说到此,眼见甘宁等人站住,不由的胆气一壮,又道“吾等白日海上遭遇暴雨,舰船崩坏,如是尔等能将吾等送回军中,汝等不知情况下,伤我士卒之事,便一笔勾销。吾等亦有重金相谢。便是想要图个出身,自也能满足于你。阁下可三思之。”
甘宁静静的立在原地,也不打断,直待他说完,方才问道“汝即为魏臣,唤作何名,可速报来。”

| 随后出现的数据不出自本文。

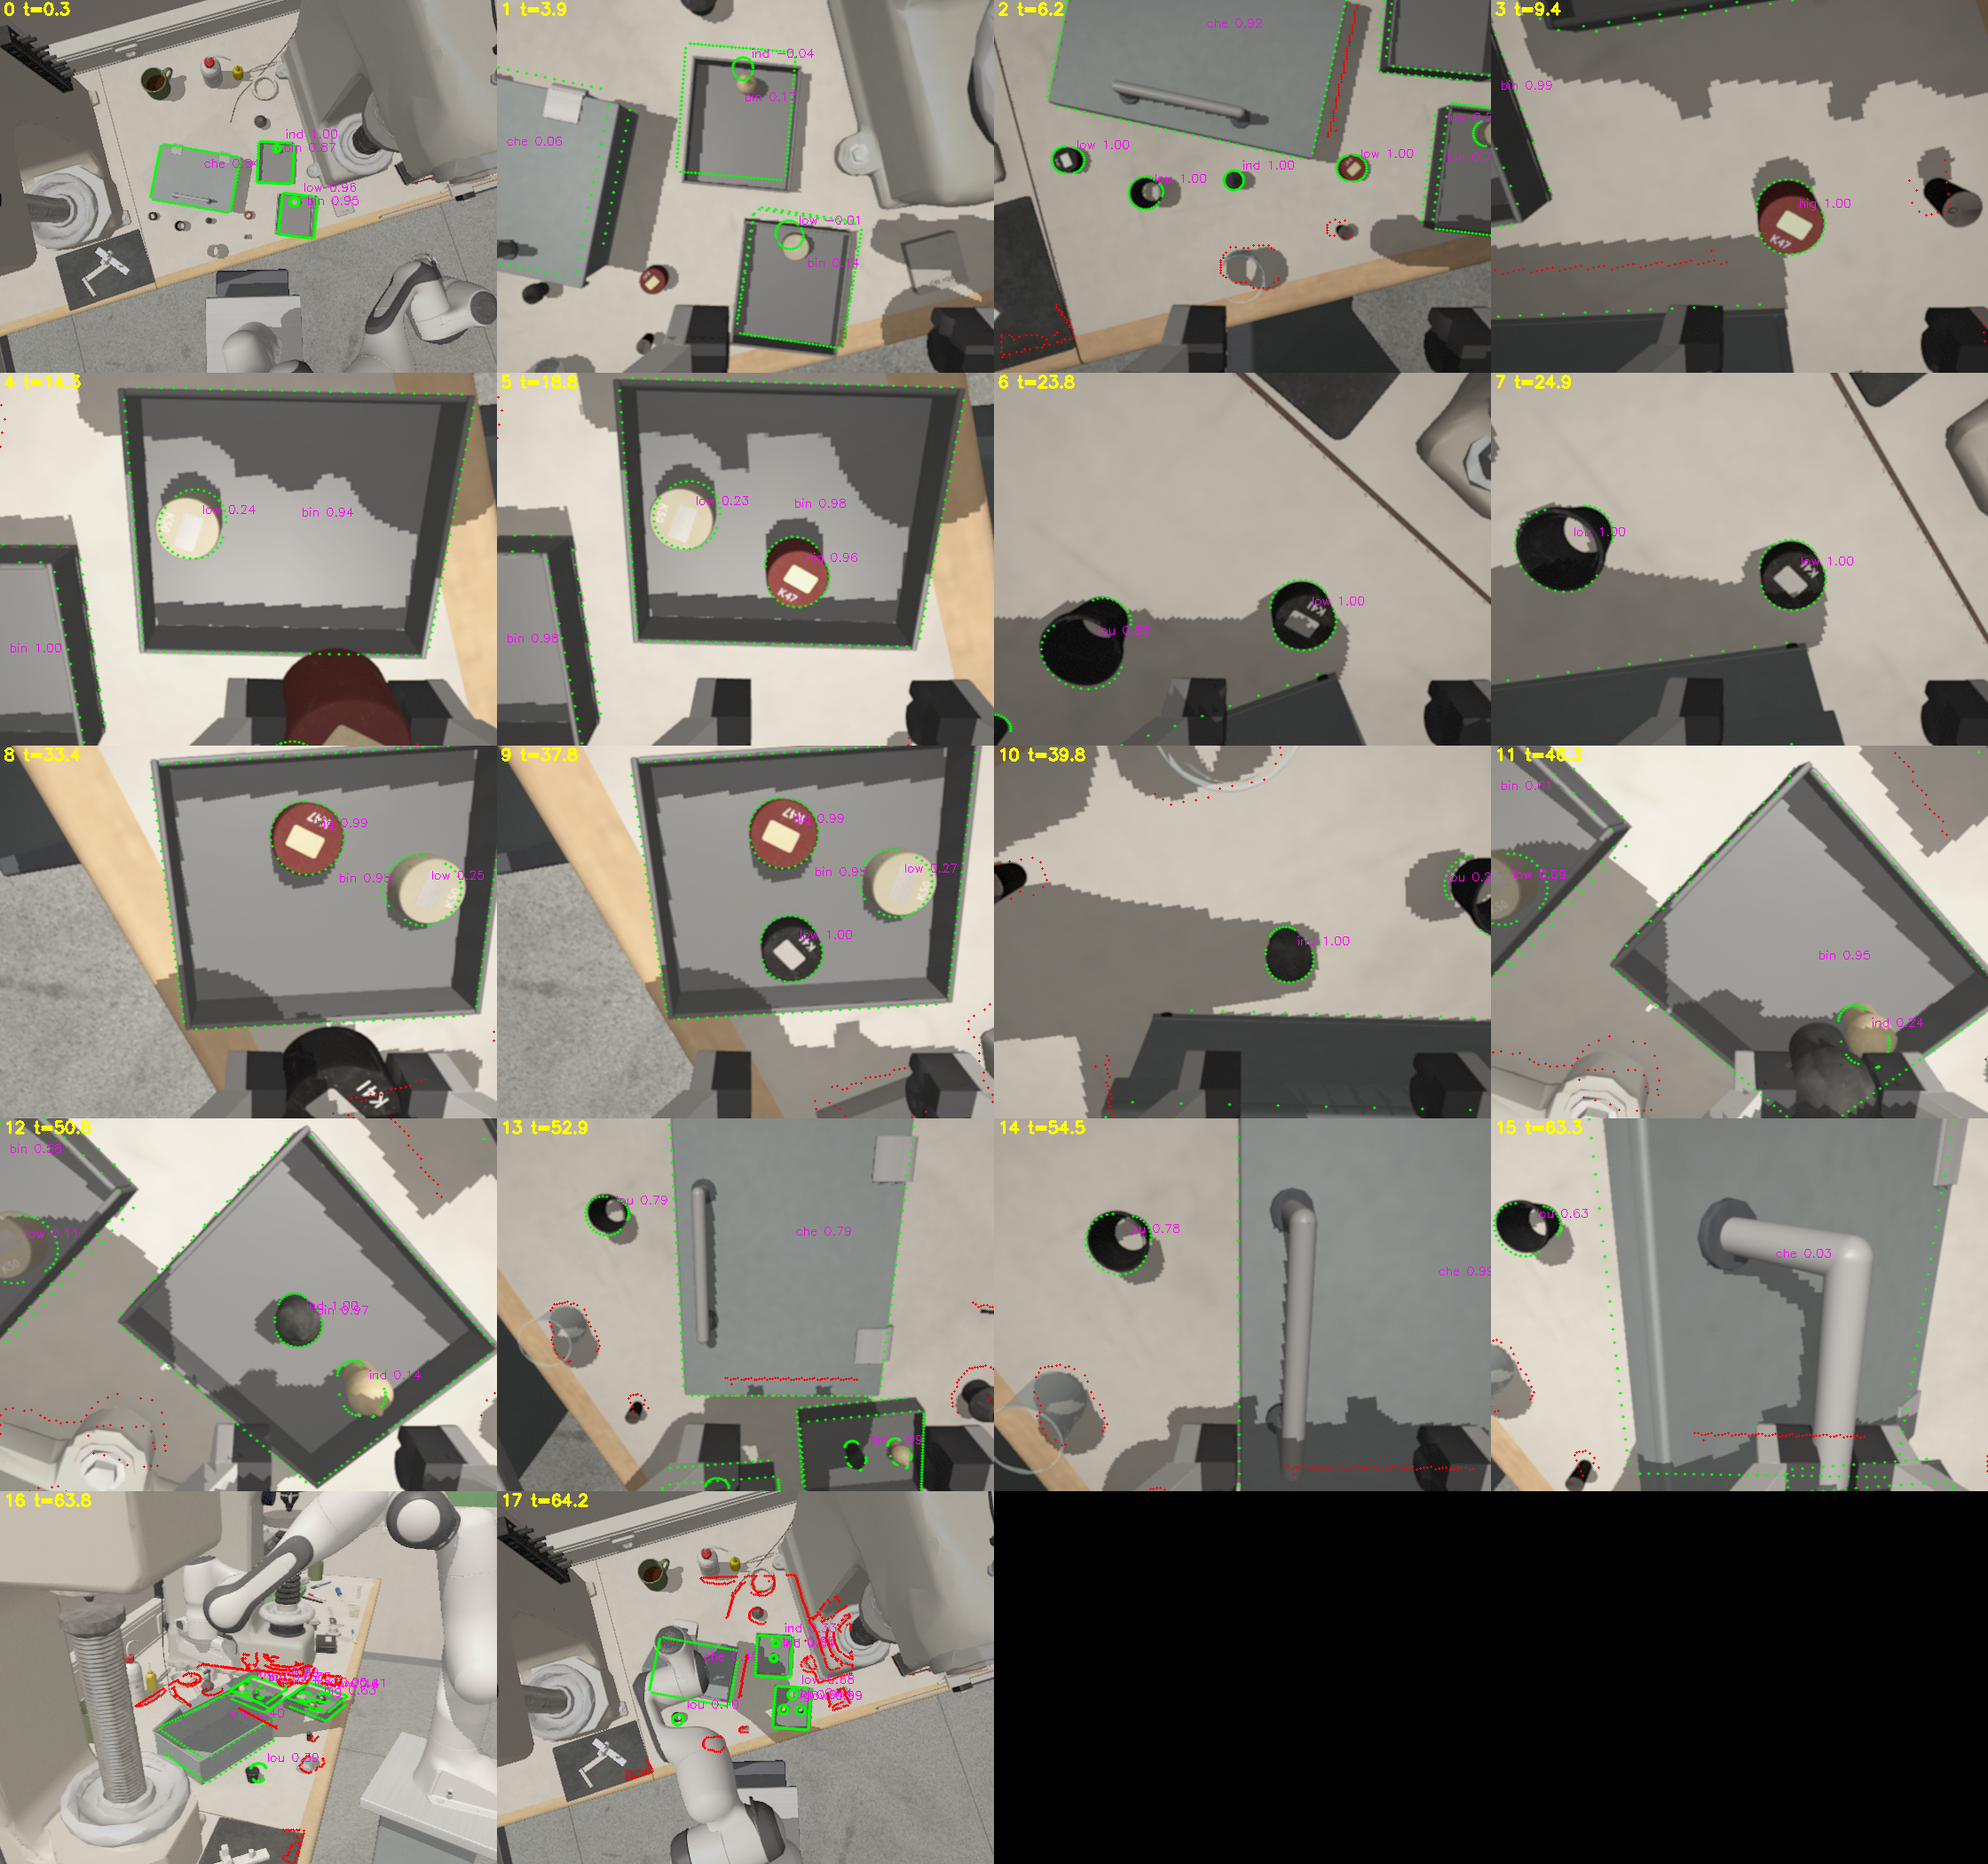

那人傲然道“某乃魏国大都督司马懿之弟,唤作司马进地便是。汝若识时务,便速速为吾安排船只,送某等离去,自不会少了尔等的好处,强过在这海上讨生。”说话间,却是将甘宁等人当做海盗了。
甘宁仰天大笑,笑声高亢中,却是陡然收住。大喝道“好个司马懿之弟,好个司马进。嘿嘿,当真是天堂有路你不走,地狱无门自投来。那司马懿如今可是已去了倭国吗?怎的却是不管你这兄弟了?”

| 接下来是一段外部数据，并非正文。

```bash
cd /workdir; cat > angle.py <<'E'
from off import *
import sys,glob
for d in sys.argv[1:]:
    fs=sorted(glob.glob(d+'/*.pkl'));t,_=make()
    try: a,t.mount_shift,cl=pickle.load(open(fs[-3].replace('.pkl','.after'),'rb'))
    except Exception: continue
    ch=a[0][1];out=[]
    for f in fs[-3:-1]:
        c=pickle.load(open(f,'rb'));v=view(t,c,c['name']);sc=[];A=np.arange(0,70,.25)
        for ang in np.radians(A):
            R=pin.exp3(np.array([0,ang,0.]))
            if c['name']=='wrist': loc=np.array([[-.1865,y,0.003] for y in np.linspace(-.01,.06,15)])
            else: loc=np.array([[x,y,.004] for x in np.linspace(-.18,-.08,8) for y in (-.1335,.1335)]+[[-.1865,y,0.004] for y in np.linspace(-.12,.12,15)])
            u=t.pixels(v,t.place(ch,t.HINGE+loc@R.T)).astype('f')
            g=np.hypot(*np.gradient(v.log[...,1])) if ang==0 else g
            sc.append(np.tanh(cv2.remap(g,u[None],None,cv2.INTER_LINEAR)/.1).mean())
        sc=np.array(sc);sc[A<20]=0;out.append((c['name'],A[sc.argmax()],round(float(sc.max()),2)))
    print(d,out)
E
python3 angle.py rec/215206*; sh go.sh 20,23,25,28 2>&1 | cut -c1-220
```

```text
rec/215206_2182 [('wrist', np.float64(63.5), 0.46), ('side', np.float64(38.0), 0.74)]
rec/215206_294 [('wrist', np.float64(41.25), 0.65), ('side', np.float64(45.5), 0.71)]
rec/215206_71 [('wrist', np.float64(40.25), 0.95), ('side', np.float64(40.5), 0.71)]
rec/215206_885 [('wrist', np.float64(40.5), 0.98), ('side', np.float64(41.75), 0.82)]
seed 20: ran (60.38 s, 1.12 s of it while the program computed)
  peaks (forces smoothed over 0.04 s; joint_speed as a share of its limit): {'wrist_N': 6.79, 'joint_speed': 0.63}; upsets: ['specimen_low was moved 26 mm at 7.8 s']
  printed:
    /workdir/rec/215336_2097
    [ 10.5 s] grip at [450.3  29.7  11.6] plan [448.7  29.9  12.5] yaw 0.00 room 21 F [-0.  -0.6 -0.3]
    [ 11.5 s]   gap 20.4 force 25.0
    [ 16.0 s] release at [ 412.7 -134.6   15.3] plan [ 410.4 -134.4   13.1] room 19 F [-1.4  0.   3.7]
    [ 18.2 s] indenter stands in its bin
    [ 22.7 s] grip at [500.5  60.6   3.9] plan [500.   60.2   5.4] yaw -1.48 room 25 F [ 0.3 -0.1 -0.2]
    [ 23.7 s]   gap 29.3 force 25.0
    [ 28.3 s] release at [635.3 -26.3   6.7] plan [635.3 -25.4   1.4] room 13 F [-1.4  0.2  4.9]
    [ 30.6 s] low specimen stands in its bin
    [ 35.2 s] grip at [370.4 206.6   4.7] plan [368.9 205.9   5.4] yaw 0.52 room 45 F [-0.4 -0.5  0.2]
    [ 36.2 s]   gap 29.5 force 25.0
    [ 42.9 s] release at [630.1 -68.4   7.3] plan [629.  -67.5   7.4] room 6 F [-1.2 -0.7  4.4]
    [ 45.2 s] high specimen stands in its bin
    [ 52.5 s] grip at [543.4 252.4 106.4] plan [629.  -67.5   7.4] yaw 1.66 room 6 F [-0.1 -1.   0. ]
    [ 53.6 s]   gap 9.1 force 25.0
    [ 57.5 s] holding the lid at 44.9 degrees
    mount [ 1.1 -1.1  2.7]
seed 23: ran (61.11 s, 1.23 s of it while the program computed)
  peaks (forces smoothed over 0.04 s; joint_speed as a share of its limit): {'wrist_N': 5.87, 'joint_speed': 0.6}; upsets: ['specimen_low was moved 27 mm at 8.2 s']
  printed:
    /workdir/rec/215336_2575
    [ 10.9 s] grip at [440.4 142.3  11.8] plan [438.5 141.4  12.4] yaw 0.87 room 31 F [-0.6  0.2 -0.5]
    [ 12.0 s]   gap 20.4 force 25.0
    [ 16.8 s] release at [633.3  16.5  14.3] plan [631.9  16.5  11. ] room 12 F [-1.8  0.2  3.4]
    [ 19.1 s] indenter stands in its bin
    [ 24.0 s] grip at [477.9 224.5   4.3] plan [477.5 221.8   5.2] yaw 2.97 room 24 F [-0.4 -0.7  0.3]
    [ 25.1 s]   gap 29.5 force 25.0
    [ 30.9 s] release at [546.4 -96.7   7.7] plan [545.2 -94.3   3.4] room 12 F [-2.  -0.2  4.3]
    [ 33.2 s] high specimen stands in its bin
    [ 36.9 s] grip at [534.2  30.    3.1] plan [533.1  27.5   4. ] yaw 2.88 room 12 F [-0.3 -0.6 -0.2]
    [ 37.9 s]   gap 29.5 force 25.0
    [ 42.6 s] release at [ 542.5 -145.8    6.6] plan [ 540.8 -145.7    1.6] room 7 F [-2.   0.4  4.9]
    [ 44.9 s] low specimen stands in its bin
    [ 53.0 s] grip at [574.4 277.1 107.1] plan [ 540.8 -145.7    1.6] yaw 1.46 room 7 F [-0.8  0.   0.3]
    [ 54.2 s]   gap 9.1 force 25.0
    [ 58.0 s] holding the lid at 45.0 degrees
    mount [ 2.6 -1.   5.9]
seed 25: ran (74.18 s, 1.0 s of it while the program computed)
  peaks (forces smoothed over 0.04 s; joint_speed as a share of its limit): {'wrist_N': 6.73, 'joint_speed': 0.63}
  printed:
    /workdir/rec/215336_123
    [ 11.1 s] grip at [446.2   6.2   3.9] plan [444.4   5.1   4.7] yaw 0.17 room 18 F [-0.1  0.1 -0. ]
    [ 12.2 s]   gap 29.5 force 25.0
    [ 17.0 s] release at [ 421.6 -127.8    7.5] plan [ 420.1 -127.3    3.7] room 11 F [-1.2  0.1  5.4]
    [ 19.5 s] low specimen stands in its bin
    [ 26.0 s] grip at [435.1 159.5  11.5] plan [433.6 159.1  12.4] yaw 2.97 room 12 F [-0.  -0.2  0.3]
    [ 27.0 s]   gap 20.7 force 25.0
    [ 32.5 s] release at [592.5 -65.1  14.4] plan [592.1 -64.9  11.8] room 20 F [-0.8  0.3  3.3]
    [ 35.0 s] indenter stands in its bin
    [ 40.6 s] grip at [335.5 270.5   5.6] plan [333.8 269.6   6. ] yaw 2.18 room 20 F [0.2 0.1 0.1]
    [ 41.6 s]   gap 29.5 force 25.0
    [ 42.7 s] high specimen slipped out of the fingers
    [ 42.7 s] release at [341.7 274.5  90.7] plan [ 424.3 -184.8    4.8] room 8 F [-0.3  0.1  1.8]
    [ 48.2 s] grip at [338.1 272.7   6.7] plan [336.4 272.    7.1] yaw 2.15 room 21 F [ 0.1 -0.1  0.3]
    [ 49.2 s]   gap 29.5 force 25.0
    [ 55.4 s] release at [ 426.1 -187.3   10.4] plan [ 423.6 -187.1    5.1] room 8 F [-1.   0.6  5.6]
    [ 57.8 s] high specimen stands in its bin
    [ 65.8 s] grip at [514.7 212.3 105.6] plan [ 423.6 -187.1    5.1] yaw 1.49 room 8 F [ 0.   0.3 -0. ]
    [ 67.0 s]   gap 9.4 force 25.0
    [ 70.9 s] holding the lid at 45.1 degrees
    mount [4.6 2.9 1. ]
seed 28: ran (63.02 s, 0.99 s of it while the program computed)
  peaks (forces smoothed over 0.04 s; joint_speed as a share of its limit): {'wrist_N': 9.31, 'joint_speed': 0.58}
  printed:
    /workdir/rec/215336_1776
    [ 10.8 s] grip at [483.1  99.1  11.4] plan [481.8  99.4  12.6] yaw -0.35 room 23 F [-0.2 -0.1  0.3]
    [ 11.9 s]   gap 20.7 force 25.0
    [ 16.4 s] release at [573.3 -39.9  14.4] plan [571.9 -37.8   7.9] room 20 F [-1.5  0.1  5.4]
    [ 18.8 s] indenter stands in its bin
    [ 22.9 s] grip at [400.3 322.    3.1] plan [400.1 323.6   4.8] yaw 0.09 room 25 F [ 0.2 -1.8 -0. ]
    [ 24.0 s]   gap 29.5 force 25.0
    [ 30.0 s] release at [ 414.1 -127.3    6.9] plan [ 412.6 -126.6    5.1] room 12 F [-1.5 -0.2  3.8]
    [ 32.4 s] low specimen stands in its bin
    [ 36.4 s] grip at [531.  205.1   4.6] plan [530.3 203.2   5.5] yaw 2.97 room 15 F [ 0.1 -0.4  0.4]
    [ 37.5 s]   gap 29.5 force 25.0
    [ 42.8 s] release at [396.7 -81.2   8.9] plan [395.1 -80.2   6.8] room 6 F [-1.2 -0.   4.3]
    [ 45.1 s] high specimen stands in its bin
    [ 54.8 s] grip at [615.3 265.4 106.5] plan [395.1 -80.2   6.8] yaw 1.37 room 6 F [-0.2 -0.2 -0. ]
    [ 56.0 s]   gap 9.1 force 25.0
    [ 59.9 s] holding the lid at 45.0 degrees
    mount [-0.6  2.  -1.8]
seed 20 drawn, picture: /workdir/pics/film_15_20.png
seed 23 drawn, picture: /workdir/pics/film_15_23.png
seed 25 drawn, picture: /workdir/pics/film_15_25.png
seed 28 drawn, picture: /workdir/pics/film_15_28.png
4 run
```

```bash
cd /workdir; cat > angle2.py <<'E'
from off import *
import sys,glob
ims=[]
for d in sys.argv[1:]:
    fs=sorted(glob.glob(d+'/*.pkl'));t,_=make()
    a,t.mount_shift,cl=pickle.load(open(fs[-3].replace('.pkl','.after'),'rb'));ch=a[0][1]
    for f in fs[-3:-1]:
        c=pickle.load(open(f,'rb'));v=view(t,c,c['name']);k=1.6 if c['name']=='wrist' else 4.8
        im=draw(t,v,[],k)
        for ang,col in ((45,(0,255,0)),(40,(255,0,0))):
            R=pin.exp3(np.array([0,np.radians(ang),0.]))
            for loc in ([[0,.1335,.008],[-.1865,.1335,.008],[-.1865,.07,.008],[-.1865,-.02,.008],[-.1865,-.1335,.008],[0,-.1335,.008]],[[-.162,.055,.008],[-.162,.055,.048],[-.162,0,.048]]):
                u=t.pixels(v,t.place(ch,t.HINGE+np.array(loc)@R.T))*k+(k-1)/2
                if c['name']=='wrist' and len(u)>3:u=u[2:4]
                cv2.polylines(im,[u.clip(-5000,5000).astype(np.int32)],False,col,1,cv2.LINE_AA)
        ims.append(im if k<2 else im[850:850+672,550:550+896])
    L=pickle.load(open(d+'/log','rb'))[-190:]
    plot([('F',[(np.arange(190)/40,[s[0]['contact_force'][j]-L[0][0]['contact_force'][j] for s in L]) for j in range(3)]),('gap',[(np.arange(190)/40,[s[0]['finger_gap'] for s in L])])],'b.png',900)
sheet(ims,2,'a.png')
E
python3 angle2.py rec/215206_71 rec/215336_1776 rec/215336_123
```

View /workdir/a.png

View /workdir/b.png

司马进大惊,厉声喝道“你等究竟是何人?为何知晓家兄行踪?”甘宁大笑道“小儿听真,你家爷爷便是大汉海军大都督,甘宁甘兴霸是也。今日合该你落入爷爷之手,便将头颅送了来,与咱请功吧。”
司马进大骇,如何想到在这里竟也能碰上汉军,闻听甘宁之言,已是知晓不能善了了。当下喝令众魏军,并力向前,来战甘宁。
甘宁大笑声中,身形忽动,铜铃声哗楞楞作响中,一个身影如同疯虎一般,已是挥刀撞入人群之中,众汉军同时发喊,各挺短刃上前围杀。
魏军历经暴风雨之变,早已是手足无力,且又是半日未食,如何挡得住这般猛汉。尤以甘宁一把大刀,舞动起来,直似杀神降世,铜铃声乱人心神,铃音未绝之际,已是被他纷纷砍倒。
司马进心中惊骇,眼见甘宁翻翻滚滚,已是直杀进来,料知无有幸理。当下奋起勇气,提起大刀便向甘宁砍来,刀光闪烁之间,但见甘宁满面狰狞,目中杀气盈天,不由得手足便有些酥软。
甘宁眼见司马进挥刀来攻,先是将刀向右一挥,将一个最近的魏军斩毙,随之顺势回刀,向着司马进大刀迎去,但闻一声大响,伴随着司马进一声惊呼,夜空中蓦然划过一道亮光,却是司马进的大刀,已是被甘宁一招磕
司马进肝胆俱裂,只觉双臂发麻,耳中阵阵长鸣。他虽握有大刀,却实是武艺有限。司马家,司马懿这一辈之人,俱为文官,便是略有武艺,也不过是空架子而已。真正武勇的却要数第三代之人,当日被陈泰一枪刺死的那个司马坊,便是其中的佼佼者。只是因着是外门子弟,才被派出去巡视,不料一身功夫未经施展,便已魂丧冥泉。
这司马进却实是空有一副身架子,全然不是战阵争战的料子。此番随着司马懿外逃,便一心想着要到外族之地,炫耀一番,这才寻了一把大刀,却是在船沉之际,都未舍得丢掉,哪知在此,却被甘宁只是一刀,便是底细尽露。
此时神色惊慌至极,不断后退。甘宁哈哈大笑,使刀指着他不屑道“某见你使动这么一把长刃,尚以为颇堪一战。哪知竟是如此一个窝囊货,直叫人笑煞。司马懿便只你们这些个兄弟,若是不败,倒真没天理了。小儿,你活于世上也是丢人,某便来成全于你吧。”话落,已是挺刀纵身而起,直往司马进砍来。
刀光崭亮,如同天边地闪电,利刃破空之声咻咻,铜铃一阵大响,司马进一颗六阳魁首,已是冲天而起。腔子中的鲜血,激射而出,直窜起三尺来高。无头的尸身,双手向空一阵乱挥,已是噗通一声,栽倒于地。